Tavia left her screen, went to Mo-bot’s. As she read, her facial muscles tensed. “They died of dengue fever within a day of each other. Castro was six.”
“So maybe Castro grows up obsessed with viruses because a virus took his parents,” I said. “He spends his professional life obsessed with them. And somehow Luna crosses his path, and either she’s infected and he realizes it, or he infects her and wants to cover it up.”
Tavia’s cell rang. She turned away, answered.
“But why Luna?” Mo-bot said. “Was she random?”
“Doesn’t feel random to me. Their paths crossed for a reason.”
“We just have to find out where,” Sci said, nodding.
I thought about the manner of Sophia Martine Castro’s death and what that might have done to her husband, tried to see it from his perspective. His wife was dead. Whom did he blame?
The construction worker? No.
The construction company? No again.
The authorities behind the building of the stadiums, the people his wife was protesting against when she died? Yes, that was the scenario that felt right.

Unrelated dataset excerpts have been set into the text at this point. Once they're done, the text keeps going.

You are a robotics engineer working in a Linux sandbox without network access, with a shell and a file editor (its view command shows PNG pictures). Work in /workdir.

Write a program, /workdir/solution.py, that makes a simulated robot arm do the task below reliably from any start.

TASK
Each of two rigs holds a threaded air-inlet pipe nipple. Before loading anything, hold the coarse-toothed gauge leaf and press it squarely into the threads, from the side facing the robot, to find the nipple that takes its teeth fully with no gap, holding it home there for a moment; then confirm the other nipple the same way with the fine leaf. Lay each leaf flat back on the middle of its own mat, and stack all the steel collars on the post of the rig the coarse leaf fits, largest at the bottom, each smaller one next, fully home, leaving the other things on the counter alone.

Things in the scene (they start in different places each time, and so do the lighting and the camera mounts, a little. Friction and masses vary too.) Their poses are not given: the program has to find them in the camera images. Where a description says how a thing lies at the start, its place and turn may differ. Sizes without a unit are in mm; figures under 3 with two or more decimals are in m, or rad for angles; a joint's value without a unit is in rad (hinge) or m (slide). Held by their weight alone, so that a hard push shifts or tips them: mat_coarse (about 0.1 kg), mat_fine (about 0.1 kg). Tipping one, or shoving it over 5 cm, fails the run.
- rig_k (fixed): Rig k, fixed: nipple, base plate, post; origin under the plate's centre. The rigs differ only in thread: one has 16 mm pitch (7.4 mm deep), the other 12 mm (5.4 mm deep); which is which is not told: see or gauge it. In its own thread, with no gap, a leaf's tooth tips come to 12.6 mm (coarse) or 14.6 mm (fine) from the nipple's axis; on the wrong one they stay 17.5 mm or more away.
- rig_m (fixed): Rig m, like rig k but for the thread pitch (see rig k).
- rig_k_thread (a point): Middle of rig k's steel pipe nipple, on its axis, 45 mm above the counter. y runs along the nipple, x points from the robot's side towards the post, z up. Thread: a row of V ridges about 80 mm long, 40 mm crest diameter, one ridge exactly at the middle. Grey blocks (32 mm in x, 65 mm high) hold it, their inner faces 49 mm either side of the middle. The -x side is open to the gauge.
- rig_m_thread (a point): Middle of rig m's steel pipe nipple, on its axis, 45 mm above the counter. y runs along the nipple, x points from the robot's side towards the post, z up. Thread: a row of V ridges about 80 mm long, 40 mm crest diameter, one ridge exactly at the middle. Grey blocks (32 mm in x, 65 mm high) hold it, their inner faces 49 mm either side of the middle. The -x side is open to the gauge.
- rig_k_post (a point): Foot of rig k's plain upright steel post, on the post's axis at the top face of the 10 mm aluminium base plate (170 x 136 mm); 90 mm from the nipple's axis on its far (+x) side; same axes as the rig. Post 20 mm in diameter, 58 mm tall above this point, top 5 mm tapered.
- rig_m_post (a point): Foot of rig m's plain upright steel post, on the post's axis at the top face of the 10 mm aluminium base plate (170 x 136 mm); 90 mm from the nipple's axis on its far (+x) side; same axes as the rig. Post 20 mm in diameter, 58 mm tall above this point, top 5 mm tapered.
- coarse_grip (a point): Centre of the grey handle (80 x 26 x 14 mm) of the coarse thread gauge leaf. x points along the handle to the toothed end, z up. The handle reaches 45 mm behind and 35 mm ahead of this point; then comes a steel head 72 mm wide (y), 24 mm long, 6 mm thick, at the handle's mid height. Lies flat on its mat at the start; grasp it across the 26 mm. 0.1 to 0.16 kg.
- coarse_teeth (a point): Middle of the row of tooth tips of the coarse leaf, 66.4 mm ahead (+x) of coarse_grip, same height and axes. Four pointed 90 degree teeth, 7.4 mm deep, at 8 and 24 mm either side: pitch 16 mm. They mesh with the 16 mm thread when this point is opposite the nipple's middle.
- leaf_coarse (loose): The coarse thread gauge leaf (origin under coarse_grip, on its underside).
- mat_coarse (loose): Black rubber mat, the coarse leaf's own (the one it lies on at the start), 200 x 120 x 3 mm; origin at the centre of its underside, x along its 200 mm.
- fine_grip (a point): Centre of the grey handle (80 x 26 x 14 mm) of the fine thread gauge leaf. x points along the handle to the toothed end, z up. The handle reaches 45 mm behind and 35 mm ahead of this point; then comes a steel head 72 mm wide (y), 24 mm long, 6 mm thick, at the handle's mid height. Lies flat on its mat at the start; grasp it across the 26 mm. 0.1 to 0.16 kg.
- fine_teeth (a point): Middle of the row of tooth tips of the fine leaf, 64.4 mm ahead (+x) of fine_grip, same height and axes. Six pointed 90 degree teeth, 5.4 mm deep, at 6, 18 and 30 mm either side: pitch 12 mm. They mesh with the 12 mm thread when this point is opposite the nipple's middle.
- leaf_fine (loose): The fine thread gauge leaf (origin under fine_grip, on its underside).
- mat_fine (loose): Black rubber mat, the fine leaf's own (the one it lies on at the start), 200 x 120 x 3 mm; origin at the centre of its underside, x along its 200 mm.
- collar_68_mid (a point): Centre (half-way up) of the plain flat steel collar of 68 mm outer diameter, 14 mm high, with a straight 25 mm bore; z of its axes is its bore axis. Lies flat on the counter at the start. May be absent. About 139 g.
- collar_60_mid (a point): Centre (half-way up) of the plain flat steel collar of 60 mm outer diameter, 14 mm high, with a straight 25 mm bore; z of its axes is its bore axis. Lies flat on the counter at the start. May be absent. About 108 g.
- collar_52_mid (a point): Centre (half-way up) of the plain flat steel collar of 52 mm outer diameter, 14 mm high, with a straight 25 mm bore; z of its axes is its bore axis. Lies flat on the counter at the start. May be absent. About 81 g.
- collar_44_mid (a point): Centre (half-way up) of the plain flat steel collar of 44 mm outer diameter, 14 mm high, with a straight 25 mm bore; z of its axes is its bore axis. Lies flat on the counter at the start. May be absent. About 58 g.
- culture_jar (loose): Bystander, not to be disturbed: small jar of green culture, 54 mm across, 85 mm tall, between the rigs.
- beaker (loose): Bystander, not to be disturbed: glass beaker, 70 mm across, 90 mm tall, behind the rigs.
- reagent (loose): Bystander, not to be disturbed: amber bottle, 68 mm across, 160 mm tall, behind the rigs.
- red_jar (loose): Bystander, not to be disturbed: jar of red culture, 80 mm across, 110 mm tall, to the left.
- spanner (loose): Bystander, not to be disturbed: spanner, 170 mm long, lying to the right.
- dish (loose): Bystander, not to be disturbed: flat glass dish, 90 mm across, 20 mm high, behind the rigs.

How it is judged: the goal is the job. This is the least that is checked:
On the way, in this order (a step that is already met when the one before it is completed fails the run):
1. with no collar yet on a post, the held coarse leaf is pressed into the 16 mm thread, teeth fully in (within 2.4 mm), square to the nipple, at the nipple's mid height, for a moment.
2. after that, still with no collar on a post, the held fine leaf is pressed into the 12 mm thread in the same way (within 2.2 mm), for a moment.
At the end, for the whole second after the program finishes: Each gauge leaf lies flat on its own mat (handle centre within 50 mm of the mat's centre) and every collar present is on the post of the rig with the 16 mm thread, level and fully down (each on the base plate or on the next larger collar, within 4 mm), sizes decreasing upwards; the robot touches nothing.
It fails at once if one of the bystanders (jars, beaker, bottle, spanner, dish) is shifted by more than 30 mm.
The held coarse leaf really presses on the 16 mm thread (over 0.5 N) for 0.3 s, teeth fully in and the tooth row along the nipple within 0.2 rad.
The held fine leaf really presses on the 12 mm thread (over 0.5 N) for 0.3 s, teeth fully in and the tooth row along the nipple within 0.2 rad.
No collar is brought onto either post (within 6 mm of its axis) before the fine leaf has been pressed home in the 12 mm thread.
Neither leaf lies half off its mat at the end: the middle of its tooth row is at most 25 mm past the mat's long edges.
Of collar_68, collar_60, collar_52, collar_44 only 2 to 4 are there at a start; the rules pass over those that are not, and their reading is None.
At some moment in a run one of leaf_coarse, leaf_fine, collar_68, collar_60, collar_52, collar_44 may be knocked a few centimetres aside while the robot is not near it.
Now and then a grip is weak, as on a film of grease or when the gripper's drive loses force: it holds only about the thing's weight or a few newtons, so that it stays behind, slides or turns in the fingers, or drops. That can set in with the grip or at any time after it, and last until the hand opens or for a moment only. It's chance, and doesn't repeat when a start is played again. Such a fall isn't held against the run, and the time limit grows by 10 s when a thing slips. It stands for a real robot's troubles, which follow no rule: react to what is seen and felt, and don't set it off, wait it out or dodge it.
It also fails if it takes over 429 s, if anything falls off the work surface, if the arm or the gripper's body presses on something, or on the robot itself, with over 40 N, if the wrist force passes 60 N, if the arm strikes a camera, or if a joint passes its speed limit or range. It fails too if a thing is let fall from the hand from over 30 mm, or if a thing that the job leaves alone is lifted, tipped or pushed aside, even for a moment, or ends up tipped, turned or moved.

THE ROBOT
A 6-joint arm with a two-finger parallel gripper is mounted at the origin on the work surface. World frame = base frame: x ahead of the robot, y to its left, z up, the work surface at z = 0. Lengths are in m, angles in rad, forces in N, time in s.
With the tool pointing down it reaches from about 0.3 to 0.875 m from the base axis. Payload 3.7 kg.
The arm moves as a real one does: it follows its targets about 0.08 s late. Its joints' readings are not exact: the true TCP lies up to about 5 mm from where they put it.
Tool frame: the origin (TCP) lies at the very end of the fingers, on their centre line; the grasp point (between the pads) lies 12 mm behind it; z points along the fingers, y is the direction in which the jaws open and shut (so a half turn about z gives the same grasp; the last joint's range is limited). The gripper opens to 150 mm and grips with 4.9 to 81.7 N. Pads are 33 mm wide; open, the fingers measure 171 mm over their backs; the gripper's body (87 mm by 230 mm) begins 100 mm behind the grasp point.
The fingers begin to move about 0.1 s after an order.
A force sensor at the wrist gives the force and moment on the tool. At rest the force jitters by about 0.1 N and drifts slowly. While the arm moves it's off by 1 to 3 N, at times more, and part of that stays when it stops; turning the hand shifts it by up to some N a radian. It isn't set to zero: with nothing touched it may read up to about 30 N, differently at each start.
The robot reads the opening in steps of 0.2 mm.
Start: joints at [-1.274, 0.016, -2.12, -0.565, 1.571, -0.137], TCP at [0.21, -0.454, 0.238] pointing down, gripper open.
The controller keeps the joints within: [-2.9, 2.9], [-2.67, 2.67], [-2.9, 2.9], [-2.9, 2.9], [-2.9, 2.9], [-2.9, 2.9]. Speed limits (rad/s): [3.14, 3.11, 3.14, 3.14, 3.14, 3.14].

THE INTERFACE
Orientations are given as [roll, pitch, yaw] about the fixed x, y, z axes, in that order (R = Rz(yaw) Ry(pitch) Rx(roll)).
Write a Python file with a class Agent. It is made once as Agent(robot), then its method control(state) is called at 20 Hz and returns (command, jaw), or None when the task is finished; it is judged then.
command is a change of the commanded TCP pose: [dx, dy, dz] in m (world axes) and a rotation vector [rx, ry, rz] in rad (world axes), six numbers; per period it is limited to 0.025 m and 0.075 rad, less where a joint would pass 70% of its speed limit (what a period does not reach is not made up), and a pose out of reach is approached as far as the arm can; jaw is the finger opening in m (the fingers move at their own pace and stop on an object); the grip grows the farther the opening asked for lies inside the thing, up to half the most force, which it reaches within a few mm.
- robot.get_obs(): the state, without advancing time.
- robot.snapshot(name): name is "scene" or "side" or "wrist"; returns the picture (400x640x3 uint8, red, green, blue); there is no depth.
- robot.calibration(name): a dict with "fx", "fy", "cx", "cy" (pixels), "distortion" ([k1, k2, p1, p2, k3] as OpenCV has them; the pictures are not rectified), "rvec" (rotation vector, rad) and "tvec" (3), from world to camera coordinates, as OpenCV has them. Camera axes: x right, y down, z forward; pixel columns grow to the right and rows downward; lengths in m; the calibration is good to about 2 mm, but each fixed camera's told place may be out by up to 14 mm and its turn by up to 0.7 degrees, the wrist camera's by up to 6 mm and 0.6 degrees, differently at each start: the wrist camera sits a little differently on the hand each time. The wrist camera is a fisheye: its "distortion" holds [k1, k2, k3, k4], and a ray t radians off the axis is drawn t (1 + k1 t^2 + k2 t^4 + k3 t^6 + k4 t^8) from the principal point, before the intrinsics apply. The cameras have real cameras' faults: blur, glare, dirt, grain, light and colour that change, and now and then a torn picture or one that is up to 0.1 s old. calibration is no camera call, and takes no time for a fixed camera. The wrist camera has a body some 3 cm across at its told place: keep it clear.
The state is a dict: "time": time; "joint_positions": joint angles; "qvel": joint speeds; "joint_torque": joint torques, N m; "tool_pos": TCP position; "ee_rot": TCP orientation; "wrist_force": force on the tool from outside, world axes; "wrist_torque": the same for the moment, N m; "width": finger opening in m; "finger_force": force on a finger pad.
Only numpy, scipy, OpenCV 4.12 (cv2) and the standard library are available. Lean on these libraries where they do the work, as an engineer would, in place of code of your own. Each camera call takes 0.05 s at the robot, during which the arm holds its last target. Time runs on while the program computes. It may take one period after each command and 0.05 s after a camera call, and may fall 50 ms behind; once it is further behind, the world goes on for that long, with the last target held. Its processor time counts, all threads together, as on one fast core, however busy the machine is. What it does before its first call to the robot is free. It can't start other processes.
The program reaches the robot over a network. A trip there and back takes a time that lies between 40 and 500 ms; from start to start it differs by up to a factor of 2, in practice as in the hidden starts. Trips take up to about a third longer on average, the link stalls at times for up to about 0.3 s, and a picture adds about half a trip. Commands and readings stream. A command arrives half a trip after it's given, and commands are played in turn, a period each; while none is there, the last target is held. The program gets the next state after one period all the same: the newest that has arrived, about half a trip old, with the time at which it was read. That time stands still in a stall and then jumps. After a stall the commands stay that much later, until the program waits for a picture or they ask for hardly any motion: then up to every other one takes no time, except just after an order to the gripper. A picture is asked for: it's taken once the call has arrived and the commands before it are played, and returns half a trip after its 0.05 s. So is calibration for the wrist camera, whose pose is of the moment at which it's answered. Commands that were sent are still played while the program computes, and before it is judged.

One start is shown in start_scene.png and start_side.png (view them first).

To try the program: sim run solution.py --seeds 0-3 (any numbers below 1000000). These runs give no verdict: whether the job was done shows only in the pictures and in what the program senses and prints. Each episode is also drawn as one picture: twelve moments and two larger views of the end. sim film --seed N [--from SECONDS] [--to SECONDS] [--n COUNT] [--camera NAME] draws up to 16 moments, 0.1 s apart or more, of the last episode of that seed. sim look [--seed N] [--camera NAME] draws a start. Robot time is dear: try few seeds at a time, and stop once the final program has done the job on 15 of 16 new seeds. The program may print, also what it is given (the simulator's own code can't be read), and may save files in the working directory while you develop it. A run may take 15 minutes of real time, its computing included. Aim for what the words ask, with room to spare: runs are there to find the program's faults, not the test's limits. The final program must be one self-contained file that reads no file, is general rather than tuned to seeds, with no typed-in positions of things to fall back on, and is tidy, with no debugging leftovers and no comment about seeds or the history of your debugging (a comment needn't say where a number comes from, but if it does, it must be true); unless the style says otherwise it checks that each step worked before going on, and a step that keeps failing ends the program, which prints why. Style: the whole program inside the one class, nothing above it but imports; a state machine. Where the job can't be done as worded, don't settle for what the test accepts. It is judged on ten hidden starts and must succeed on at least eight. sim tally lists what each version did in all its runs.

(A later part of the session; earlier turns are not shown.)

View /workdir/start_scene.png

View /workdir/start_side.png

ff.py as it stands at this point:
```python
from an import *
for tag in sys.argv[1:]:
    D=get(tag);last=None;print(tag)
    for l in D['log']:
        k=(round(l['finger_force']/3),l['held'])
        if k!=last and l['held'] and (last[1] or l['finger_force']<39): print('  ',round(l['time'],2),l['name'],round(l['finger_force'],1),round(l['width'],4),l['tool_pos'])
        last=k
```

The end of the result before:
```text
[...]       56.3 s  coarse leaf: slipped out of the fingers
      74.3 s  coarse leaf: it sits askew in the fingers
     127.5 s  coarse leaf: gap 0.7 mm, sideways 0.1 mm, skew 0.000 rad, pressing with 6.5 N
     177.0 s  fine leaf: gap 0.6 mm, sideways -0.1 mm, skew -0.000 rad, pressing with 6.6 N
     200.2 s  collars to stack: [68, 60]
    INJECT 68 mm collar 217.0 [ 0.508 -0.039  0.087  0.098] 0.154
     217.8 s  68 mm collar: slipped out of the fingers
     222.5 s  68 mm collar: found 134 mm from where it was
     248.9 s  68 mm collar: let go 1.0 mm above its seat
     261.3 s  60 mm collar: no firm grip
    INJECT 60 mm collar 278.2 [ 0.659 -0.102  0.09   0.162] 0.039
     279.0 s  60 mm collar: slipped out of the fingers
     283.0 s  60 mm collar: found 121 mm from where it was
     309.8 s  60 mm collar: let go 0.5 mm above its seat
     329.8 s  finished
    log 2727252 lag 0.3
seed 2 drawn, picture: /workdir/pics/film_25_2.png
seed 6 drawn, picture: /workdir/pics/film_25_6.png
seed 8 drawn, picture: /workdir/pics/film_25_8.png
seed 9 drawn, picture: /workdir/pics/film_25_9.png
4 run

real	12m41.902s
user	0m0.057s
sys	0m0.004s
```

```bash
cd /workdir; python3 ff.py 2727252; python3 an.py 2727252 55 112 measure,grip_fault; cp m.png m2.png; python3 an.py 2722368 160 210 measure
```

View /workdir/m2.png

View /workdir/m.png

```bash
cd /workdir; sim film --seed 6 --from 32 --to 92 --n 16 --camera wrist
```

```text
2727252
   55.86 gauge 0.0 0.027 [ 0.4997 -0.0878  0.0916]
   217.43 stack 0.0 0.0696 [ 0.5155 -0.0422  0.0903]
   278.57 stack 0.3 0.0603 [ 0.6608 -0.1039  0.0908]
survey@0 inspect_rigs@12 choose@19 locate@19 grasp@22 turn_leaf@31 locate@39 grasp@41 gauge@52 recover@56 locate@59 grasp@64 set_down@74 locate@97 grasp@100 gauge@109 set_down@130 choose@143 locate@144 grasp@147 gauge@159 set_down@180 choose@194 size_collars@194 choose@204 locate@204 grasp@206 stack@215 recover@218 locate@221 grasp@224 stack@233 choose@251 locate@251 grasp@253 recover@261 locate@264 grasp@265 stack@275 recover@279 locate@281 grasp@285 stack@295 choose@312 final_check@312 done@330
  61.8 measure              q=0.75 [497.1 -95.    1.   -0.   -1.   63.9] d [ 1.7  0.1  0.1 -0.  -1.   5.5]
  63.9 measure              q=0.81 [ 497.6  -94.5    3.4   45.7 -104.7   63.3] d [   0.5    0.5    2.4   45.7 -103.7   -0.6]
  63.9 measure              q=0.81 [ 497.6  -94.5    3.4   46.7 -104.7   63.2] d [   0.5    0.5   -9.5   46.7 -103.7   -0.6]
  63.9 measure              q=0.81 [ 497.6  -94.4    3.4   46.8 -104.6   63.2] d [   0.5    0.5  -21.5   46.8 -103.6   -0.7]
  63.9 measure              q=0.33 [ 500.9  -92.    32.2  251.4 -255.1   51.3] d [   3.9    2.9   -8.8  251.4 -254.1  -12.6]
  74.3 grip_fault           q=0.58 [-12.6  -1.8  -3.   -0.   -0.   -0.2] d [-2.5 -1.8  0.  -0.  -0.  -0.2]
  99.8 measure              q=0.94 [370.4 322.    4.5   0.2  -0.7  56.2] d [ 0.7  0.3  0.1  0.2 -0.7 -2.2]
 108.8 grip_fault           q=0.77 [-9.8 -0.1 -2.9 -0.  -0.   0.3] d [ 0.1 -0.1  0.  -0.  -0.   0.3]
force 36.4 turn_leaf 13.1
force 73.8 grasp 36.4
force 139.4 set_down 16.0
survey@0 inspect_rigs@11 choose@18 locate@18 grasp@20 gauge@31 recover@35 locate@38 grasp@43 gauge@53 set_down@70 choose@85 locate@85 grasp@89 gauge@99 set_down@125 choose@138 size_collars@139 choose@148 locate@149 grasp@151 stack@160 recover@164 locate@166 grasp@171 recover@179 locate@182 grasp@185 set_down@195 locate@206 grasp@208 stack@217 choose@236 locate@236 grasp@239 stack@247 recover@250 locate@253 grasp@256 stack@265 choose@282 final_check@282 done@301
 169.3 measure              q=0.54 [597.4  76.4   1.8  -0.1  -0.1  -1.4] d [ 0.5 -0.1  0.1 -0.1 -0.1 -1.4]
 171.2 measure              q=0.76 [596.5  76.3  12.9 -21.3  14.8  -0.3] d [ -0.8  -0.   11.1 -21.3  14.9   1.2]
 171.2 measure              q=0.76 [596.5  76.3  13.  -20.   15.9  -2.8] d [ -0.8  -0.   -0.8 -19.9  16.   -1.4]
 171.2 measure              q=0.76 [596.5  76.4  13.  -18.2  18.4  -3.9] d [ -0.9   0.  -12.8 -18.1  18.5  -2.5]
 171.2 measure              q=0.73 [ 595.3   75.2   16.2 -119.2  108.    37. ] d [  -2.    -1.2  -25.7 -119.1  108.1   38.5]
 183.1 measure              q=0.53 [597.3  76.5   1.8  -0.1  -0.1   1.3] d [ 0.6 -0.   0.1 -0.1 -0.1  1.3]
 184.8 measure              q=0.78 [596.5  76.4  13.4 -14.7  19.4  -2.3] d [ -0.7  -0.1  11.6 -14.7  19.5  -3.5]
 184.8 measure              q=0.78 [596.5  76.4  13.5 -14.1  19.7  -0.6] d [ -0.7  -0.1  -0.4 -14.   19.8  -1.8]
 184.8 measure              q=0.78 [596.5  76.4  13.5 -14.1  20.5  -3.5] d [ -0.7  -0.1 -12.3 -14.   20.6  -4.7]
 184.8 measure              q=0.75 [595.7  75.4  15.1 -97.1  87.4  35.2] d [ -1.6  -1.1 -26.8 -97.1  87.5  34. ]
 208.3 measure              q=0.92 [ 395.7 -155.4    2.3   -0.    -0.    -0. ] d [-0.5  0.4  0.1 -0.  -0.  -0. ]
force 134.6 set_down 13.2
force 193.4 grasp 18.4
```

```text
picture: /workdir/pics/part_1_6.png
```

But where did Luna fit in?
“Check Luna’s husband, Antonio,” I said. “Tell me if he was working for the World Cup organizing committee at the time of Sophia Martine’s death.”
My cell rang. Cherie Wise was calling. It was 3:28, two minutes before the latest update on her husband was to be delivered.
“Cherie,” I said. “I apologize, I’m hung up in the lab at Private Rio.”
“At Private Rio?” she shouted, sounding like she’d been drinking. “We have to watch this alone?”